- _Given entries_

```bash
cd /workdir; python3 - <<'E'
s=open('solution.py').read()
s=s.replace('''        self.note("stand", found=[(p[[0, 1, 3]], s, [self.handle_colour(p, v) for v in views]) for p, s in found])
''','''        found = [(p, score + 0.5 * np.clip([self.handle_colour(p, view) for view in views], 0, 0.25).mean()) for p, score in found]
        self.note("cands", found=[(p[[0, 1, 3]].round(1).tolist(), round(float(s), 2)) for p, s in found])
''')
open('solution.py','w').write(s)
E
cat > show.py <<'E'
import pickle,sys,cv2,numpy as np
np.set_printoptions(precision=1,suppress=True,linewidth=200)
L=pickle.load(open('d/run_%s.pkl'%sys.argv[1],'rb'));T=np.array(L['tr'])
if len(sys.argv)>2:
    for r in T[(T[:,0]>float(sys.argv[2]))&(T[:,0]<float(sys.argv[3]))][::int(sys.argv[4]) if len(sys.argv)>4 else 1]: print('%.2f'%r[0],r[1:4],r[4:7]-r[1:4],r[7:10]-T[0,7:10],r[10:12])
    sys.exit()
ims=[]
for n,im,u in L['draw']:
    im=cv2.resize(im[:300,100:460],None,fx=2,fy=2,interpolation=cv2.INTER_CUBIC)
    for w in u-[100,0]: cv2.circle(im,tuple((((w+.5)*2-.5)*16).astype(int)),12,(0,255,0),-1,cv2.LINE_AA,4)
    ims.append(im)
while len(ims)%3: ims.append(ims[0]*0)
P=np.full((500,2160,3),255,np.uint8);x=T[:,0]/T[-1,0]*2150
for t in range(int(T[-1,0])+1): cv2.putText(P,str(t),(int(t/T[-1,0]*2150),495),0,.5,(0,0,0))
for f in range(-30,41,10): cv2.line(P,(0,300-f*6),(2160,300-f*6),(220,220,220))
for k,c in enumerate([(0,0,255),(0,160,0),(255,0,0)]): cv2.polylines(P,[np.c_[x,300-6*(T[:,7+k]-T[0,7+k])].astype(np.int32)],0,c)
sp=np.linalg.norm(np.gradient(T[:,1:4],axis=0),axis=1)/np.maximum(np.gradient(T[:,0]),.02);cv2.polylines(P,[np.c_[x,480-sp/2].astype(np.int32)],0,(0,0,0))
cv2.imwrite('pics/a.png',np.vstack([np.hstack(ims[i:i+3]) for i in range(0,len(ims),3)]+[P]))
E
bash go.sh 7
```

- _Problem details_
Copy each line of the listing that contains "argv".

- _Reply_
L=pickle.load(open('d/run_%s.pkl'%sys.argv[1],'rb'));T=np.array(L['tr'])
if len(sys.argv)>2:
    for r in T[(T[:,0]>float(sys.argv[2]))&(T[:,0]<float(sys.argv[3]))][::int(sys.argv[4]) if len(sys.argv)>4 else 1]: print('%.2f'%r[0],r[1:4],r[4:7]-r[1:4],r[7:10]-T[0,7:10],r[10:12])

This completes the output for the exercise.